問題描述：
While exploring his many farms, Farmer John has discovered a number of amazing wormholes. A wormhole is very peculiar because it is a one-way path that delivers you to its destination at a time that is BEFORE you entered the wormhole! Each of FJ’s farms comprises N (1 ≤ N ≤ 500) fields conveniently numbered 1..N, M (1 ≤ M ≤ 2500) paths, and W (1 ≤ W ≤ 200) wormholes.
As FJ is an avid time-traveling fan, he wants to do the following: start at some field, travel through some paths and wormholes, and return to the starting field a time before his initial departure. Perhaps he will be able to meet himself :) .
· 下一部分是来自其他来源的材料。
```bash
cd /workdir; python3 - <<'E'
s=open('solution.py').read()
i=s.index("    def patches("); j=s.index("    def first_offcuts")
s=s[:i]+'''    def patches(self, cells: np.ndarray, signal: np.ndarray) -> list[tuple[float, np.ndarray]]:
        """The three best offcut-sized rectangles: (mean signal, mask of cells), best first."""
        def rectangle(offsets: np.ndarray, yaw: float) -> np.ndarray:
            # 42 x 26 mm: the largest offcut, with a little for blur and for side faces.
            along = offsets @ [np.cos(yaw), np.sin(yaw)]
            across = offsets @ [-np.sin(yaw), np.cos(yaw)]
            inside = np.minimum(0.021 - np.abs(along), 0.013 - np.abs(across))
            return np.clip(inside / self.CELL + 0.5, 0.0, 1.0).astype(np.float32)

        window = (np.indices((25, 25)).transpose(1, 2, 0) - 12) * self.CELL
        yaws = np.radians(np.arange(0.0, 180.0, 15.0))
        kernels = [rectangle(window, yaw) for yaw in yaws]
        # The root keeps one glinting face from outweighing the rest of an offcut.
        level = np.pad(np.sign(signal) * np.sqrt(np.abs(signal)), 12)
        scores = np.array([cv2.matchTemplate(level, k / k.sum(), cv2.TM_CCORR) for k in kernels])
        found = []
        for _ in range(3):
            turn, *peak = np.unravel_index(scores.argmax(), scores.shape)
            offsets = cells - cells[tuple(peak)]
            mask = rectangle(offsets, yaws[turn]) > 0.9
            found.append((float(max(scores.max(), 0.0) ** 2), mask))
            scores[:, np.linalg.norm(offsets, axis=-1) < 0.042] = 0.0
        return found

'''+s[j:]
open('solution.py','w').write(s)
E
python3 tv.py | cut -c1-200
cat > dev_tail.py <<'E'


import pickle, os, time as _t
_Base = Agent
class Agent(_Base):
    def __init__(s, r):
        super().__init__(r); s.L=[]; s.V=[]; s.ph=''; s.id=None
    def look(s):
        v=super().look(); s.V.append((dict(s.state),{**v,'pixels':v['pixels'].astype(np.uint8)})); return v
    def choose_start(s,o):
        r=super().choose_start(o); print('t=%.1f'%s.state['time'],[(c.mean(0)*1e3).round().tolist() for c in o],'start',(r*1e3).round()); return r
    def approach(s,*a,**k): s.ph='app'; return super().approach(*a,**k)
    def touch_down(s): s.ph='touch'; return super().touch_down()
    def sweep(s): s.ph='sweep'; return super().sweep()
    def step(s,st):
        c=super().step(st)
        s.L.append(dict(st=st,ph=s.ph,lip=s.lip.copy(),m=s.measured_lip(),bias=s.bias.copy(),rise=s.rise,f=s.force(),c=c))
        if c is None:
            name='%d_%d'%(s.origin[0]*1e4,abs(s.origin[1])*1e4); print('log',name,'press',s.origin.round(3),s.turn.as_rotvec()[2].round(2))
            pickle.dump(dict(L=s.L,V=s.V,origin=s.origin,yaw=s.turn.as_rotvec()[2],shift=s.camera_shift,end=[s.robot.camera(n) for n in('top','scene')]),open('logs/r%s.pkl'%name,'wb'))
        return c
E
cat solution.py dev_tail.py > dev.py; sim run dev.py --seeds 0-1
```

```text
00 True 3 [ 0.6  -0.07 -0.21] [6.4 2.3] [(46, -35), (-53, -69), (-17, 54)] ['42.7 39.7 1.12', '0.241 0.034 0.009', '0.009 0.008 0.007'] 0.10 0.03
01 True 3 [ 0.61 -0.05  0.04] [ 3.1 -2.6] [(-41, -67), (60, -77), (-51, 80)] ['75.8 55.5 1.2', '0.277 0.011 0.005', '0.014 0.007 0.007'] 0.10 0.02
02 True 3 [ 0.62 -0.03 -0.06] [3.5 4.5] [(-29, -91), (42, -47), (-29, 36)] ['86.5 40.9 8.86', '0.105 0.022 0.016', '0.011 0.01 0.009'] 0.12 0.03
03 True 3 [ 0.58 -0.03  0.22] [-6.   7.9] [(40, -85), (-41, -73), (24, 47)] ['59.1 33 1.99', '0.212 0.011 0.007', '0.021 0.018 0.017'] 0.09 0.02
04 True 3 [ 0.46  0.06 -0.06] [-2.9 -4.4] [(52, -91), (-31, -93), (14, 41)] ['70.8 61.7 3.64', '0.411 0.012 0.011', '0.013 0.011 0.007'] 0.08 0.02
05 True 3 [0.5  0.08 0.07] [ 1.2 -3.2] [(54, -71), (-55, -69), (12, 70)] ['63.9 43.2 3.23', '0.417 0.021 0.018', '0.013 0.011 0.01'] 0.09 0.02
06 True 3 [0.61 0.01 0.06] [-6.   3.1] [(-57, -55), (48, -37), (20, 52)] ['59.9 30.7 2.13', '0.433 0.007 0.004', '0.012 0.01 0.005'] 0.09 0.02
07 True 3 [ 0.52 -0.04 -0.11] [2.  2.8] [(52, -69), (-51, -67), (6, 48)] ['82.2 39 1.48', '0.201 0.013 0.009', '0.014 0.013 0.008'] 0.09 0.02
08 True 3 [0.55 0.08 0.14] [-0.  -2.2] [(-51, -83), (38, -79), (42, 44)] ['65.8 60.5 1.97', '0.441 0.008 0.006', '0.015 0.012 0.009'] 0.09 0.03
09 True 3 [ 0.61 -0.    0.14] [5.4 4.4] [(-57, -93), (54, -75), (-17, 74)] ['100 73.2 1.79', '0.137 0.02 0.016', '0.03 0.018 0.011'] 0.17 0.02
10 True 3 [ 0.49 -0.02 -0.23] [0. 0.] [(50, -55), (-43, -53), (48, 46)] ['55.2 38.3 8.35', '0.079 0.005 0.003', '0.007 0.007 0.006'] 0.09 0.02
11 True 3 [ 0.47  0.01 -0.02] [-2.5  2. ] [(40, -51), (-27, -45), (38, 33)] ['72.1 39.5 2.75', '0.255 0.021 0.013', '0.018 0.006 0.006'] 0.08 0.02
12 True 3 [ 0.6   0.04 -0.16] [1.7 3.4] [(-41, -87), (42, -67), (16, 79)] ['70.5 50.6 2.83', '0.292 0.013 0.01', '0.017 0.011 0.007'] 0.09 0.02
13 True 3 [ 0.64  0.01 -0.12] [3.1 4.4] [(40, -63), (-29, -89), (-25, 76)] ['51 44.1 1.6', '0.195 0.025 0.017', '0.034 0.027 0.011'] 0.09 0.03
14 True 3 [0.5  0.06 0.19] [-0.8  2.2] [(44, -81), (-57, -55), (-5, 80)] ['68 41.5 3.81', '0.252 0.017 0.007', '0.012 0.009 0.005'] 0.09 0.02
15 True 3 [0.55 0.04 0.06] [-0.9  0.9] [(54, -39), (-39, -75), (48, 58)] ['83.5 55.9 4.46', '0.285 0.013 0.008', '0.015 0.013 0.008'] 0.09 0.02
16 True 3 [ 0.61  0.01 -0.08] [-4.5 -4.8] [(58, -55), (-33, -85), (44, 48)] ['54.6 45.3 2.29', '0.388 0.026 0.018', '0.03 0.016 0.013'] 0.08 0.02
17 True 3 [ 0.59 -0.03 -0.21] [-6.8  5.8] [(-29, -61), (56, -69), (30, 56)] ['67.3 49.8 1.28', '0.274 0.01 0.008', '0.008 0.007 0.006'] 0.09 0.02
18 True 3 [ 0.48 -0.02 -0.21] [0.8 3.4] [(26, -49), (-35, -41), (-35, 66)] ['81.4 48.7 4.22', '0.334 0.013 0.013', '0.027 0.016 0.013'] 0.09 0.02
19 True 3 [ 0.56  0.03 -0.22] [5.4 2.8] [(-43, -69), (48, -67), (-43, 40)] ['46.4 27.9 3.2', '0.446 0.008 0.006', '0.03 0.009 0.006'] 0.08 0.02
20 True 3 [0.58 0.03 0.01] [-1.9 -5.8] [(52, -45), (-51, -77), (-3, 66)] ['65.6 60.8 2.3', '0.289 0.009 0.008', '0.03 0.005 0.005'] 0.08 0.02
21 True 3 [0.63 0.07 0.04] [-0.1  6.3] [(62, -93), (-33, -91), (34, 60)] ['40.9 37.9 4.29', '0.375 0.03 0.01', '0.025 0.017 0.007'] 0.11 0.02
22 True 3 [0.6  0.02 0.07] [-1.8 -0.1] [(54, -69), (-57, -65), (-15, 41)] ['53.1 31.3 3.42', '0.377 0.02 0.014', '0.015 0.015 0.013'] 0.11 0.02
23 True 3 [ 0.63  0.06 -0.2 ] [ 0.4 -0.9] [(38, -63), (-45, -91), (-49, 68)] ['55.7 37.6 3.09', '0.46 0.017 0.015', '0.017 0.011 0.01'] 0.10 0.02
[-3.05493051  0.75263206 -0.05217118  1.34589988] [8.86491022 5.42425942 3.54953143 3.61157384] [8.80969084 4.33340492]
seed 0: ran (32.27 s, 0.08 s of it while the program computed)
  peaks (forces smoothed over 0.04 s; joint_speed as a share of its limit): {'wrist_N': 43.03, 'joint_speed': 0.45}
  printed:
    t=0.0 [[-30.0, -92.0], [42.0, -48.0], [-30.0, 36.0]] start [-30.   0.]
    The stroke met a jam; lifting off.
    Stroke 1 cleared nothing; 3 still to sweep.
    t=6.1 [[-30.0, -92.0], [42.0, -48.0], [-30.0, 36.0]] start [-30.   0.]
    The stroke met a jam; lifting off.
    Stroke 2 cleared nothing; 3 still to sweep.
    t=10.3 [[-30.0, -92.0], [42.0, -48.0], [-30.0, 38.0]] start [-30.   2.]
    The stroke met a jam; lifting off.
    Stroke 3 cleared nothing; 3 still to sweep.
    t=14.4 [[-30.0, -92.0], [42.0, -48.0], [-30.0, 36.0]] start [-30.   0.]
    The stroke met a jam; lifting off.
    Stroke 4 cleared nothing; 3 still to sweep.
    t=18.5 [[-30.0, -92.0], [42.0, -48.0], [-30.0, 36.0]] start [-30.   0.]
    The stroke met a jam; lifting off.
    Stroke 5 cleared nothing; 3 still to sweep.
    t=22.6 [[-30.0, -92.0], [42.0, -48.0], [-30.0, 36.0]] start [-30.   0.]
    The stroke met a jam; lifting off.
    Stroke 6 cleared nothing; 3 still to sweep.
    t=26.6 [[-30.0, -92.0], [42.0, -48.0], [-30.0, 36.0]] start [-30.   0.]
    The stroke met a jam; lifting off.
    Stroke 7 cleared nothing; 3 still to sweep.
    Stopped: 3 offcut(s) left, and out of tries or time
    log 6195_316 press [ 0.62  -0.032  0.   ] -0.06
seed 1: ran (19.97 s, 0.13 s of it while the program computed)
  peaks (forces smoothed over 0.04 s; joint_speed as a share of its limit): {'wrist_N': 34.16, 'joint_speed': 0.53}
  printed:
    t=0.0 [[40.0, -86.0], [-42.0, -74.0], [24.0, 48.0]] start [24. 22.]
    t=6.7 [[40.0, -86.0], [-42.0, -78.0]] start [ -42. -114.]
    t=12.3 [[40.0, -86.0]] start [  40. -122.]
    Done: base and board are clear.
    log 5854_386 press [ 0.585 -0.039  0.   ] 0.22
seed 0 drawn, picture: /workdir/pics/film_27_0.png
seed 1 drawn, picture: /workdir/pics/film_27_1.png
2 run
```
To help FJ find out whether this is possible or not, he will supply you with complete maps to F (1 ≤ F ≤ 5) of his farms. No paths will take longer than 10,000 seconds to travel and no wormhole can bring FJ back in time by more than 10,000 seconds.
AC程式碼：

int f[510][510];
int n,m,w;
inline bool floyd()
{
    for(int k = 1; k <= n; ++k)
    {
        for(int i = 1; i <= n; ++i)
        {
            for(int j = 1; j <= n; ++j)
            {
                //f[i][j] = min(f[i][j],f[i][k] + f[k][j]);//超時
                int d = f[i][k] + f[k][j];
                if
 
(f[i][j] > d)
                    f[i][j] = d;
            }
            if(f[i][i] < 0)
                return true;
        }
    }
//    for(int i = 1; i <= n; ++i)//超時
//        if(f[i][i] < 0)
//            return true;
    return false;
}
int main()
{
    int t;
    cin >> t;
    while
 
(t--)
    {
        int a,b,c;
        scanf("%d%d%d",&n,&m,&w);
        memset(f,0x3F,sizeof(f));//初始化鄰接矩陣
        for(int i = 1; i <= n; ++i)//初始化鄰接矩陣
            f[i][i] = 0;
        for(int i = 1; i <= m; ++i)
        {
            scanf("%d%d%d",&a,&b,&c);
            if(f[a][b] > c)//取較小值
            {
                f[a][b] = c;
                f[b][a] = c;
            }
        }
        for(int i = 1; i <= w; ++i)
        {
            scanf("%d%d%d",&a,&b,&c);
            f[a][b] = -c;//直接覆蓋
        }
        if(floyd() == true)
            puts("YES");
        else
            puts("NO");
    }
    return 0;
}

解決方法：
正常的道路花費時間，蟲洞穿越時間。題目要求農夫從某一農場出發，經過若干農場後再回到該農場，時光發生倒流。題目需要判斷負環的存在性。我們求出各農場自迴路的最短路徑，若其為負，則負環存在。因為要求的是最短路，與蟲洞同向的邊沒有存在的必要。
min函式稍微慢了點，會被卡。
注意在Floyd中，k是階段，所以必須置於外層迴圈中，i和j是附加狀態，所以應置於內層迴圈。